Chess is also an unmistakable clash of civilizations and it is the white race, which enjoys the advantage of perceived supremacy and possesses the devious initiative to strike first in waging of this war too. The war mongering Bishops personify the churches of various organized faiths colluding with power and pelf to bring about merciless violence, tyranny and crucifixion. The Knights in white armor are also not any less crooked than those in black. An ambitious pawn, while no one is looking, can slowly and slyly climb the ladder to become the mighty Queen. Finally it is the Emperor, who goes scot free of the sin of unscrupulously leading his subjects into a Word War that leaves colossal death and destruction in its wake. And even in defeat it is the captured King who gets the golden parachute though the most of his army or all of it is dead. Could there be any grander depiction of human life, race and its history?

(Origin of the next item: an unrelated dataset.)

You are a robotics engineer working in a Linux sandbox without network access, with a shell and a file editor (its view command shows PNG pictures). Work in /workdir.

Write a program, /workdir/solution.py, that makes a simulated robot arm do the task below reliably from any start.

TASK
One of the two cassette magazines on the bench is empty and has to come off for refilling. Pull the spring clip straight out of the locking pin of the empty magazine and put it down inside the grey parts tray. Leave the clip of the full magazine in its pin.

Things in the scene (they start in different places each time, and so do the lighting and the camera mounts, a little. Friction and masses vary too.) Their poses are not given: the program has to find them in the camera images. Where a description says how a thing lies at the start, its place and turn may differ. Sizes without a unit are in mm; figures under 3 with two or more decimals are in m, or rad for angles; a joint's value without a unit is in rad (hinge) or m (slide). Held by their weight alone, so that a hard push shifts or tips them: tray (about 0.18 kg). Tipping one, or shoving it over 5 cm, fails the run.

Patience and caution seem to be the bywords in negotiating the treacherous challenges presented by all of these games we have to play. The rules appear to be so very simple and it is so much fun being a spectator but when you are in the ring it is suddenly a different ballgame altogether. Chess, for example, allows a wafer-thin margin of error and the opportunities for making a miraculous comeback are almost nonexistent. A very little impatience and overconfidence can lead you to make that one telling mistake and the game is over. To be true, it is actually not over until it is over or unless you force a stalemate, but that is the difference between scoring a whole point or a big zero. The spoils are for the victor to take and you are left picking up the pieces. Of course, you always have the option of setting those up for another intoxicating match and not throwing all care to the wind again.

Niyanta Deshpande Tokyo, Japan


“When you see a good move, try to find a better one,” Emanuel Lasker, a Mathematician, Philosopher and The World Champion of Chess who reigned supreme for 27 years.